Framlingham leaned forward. 'All this kowtowing to civilised values and decency is all very well, but, cases like that, left to me, the bastard would've been given a taste of his own medicine and then sent for the long drop off some nice corded rope.'

The waiter, a sprig of holly pinned to his red waistcoat, had reappeared, smiling, at the table.

Oil ran down between Framlingham's fingers. 'Calves' liver's good, Frank. Sage and butter, nice and simple.'

Elder nodded, looked quickly down the menu and plumped for lamb cutlets with rosemary, saute potatoes and spinach.

'You'll have some wine, Frank? Red or white?'

'Red?'

Framlingham ordered a bottle of Da Luca Primitivo and some mineral water and for ten or so minutes they allowed themselves to gossip about half-remembered colleagues. Framlingham's liver leaked blood, pink across the plate.
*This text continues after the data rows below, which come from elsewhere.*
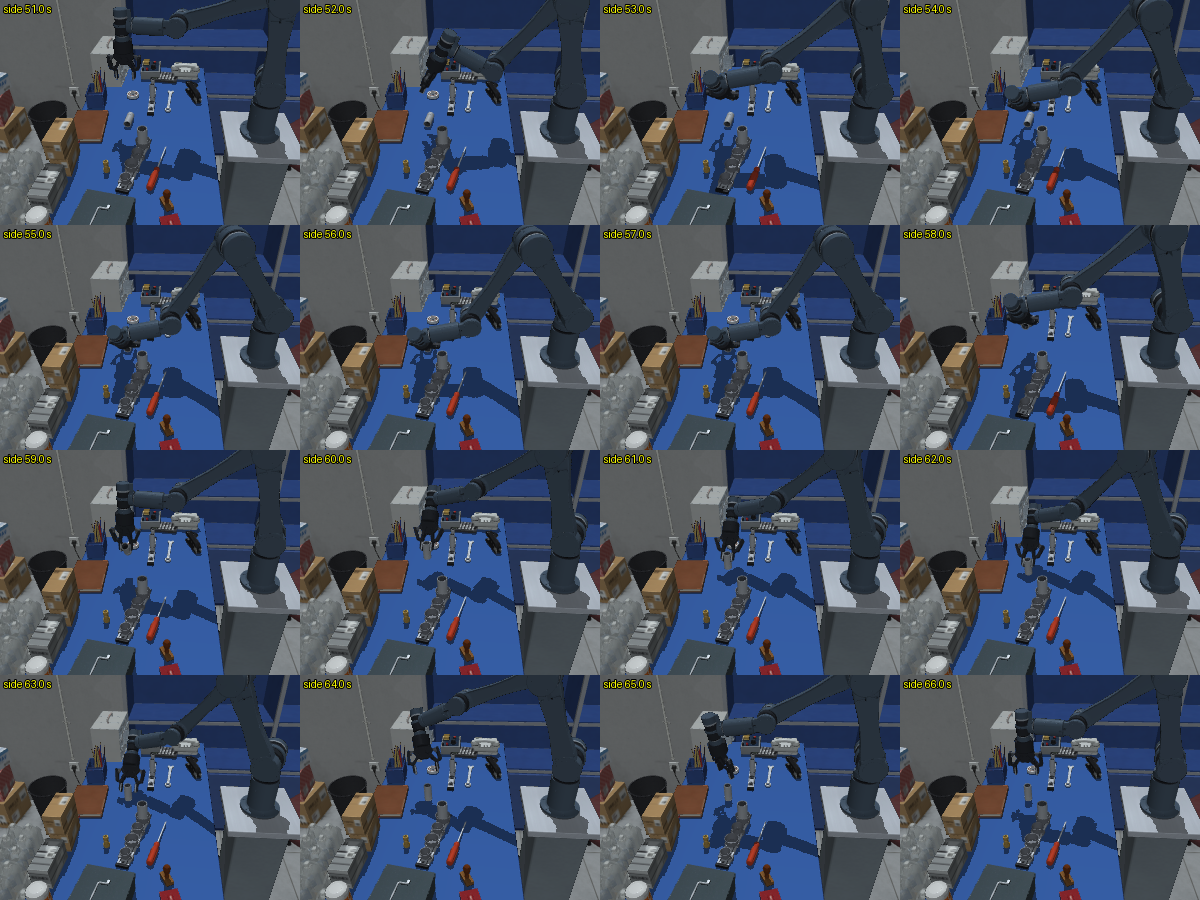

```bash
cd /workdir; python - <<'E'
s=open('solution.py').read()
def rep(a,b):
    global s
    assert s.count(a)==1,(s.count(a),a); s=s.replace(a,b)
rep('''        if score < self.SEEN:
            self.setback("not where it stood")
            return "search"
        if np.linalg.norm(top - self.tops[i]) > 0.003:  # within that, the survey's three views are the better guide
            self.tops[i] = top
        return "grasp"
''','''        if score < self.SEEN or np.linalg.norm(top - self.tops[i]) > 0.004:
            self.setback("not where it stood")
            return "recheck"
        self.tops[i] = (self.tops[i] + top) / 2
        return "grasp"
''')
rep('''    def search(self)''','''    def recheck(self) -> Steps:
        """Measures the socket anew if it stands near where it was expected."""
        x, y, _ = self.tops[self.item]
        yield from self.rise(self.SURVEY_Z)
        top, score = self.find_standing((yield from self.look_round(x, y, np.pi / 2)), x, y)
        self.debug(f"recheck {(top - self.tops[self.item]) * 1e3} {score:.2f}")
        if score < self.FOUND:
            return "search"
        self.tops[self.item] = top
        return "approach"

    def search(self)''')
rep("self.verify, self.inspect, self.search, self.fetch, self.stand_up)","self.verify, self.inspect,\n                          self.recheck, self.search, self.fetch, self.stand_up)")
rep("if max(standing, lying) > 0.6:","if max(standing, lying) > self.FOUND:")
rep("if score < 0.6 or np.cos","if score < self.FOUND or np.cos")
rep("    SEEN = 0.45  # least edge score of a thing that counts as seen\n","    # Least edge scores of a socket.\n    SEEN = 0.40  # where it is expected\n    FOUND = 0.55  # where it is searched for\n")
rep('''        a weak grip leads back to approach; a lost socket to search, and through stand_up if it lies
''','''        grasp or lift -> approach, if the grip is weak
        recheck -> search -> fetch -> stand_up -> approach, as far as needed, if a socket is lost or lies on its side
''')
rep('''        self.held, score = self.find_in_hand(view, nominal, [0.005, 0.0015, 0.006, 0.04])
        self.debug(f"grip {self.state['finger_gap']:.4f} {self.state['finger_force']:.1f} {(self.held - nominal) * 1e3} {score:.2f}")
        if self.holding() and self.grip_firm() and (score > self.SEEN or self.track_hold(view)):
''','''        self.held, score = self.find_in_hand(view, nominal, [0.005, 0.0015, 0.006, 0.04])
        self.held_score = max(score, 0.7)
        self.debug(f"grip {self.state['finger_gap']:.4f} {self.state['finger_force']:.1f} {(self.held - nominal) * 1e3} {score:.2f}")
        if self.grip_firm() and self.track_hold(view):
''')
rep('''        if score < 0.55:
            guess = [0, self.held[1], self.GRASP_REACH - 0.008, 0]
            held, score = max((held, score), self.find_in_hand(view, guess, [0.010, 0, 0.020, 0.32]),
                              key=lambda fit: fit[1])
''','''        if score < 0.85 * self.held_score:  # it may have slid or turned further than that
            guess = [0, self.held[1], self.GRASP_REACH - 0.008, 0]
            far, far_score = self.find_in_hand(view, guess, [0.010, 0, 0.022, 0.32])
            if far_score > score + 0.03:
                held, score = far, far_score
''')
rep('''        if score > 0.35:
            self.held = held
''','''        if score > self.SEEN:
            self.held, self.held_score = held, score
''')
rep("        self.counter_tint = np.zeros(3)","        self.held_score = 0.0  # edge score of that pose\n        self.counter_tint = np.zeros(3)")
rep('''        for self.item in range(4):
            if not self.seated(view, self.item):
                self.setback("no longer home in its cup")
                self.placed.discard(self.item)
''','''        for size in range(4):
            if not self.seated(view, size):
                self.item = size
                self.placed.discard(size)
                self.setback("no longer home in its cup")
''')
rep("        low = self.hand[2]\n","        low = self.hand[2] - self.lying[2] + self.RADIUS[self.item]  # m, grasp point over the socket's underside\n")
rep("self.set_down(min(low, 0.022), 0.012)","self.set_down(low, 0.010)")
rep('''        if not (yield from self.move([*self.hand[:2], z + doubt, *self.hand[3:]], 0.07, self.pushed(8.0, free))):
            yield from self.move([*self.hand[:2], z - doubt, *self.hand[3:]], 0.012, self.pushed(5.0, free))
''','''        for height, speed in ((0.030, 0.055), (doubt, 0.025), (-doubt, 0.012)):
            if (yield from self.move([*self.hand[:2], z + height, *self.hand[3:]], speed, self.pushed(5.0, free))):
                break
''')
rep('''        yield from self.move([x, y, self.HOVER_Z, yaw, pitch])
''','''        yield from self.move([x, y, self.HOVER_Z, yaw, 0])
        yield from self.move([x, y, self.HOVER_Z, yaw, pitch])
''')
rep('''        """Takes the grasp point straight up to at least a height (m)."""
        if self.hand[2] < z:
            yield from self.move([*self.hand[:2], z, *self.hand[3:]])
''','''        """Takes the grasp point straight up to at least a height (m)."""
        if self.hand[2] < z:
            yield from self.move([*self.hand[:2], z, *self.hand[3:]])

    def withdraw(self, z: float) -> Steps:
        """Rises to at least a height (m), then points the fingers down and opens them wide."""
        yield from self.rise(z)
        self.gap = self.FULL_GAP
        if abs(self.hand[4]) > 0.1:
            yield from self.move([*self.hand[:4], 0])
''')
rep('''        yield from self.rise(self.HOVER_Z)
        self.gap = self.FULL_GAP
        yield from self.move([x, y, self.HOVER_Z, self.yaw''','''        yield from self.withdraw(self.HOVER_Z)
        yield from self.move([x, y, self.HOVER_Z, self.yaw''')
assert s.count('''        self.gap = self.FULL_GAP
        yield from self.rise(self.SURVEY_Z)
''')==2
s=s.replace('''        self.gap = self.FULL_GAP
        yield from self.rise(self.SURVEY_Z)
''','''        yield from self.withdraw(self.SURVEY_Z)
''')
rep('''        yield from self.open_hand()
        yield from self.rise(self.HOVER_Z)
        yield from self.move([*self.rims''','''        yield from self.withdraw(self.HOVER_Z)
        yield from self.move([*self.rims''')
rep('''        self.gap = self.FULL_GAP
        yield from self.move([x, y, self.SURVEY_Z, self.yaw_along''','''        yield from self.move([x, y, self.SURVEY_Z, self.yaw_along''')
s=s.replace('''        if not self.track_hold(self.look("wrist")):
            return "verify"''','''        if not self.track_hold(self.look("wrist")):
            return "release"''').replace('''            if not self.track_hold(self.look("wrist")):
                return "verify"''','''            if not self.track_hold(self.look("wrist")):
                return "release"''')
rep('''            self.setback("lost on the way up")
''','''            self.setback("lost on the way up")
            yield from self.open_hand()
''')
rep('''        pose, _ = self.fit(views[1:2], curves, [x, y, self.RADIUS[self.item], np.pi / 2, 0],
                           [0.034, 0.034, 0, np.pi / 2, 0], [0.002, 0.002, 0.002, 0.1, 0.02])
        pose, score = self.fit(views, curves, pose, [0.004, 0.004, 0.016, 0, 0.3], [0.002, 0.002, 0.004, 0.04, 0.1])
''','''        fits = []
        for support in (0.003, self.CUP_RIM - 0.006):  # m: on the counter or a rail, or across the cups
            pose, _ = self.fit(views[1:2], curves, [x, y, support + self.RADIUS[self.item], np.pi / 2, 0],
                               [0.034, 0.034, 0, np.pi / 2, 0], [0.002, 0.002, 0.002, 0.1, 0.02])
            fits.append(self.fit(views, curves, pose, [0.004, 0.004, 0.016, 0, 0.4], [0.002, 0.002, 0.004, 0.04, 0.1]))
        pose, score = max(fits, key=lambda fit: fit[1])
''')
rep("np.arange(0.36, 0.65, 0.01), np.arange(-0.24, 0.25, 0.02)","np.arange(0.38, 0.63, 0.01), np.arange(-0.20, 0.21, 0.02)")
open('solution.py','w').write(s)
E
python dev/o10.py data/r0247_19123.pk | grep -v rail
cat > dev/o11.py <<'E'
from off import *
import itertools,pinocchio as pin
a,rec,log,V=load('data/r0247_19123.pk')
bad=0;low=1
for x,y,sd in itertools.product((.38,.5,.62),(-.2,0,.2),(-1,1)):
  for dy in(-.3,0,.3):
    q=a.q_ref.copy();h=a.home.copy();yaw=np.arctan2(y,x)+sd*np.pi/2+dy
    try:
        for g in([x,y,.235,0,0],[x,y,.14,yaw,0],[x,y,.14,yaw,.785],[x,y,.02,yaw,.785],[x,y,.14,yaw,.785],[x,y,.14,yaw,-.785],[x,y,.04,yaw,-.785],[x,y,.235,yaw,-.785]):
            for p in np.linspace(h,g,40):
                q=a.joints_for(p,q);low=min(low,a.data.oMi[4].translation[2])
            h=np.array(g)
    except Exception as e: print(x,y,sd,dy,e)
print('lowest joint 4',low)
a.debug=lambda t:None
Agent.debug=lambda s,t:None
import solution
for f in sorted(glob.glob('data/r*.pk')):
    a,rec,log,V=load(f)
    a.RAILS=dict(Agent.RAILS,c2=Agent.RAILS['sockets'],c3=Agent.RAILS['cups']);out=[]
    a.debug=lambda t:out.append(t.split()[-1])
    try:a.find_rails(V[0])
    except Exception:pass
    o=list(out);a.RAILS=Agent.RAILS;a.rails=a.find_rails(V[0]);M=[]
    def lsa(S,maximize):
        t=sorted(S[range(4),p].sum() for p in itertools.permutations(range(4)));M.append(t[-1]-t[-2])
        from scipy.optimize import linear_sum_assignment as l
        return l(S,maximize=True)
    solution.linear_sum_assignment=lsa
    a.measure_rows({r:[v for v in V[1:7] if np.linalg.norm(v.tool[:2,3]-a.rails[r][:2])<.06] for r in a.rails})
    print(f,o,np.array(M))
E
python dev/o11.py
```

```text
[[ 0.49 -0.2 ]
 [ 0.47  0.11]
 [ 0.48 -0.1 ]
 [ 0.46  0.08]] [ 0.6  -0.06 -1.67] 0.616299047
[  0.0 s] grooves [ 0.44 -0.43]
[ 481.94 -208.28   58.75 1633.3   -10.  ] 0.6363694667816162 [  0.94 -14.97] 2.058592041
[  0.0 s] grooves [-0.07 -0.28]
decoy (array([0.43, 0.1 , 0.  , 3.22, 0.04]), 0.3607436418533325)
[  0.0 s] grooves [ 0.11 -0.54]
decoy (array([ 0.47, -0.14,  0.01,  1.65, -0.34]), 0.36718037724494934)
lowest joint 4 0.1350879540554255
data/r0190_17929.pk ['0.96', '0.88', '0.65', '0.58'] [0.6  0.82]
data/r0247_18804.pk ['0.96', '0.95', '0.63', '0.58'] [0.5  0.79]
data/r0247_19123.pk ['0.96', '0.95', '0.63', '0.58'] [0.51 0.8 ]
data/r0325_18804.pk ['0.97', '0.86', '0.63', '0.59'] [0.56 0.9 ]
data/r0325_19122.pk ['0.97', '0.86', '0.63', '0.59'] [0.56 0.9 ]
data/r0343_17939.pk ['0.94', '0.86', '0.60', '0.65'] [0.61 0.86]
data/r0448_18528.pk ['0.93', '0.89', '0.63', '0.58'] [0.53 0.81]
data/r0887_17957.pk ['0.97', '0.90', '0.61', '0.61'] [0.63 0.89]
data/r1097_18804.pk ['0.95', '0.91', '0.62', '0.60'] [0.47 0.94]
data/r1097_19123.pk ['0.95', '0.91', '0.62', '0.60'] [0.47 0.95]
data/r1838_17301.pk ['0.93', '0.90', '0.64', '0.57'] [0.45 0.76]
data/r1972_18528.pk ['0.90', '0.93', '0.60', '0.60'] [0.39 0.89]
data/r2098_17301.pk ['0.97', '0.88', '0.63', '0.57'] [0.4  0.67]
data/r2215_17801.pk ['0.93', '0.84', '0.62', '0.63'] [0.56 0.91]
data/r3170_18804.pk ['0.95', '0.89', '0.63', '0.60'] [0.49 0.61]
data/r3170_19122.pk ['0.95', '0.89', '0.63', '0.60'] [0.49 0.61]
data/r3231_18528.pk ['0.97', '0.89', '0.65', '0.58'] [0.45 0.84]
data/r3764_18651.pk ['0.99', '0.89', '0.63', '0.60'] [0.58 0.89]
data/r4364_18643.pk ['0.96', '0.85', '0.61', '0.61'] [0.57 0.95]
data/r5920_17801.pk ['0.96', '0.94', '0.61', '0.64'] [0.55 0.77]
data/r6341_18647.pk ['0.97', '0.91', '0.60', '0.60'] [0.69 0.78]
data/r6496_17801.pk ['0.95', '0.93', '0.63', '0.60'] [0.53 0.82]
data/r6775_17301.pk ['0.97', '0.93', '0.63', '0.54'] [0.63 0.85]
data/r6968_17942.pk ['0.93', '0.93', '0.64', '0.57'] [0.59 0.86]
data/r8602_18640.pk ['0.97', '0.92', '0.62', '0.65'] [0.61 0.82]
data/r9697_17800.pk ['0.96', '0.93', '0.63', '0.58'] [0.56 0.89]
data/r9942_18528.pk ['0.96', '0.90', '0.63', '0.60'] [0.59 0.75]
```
'What I have to wonder, Frank, this current business, Maddy Birch, why it matters so much? To you, I mean.'

'I've told you, we worked together.'

'Come on, Frank, it's got to be more than that.'

Elder shook his head. 'I knew her, liked her. That was all.'

Framlingham poured more wine. 'More than fifteen years ago. Around the time Katherine was born, a little after? You were tupping her, Frank, no great disgrace. Times like that, it happens. Feeling a little trapped, I shouldn't wonder. You looked around and there she was. Young, available I dare say.'

'It wasn't like that.'

Framlingham laughed. 'For Christ's sake, Frank, spare us the holier-than-thou. We've all been there. If we're lucky seen it slip between the sheets and out of sight, no one any the wiser.'

Elder bit into a piece of lamb. Well done was what he'd asked for and well done was what he'd got.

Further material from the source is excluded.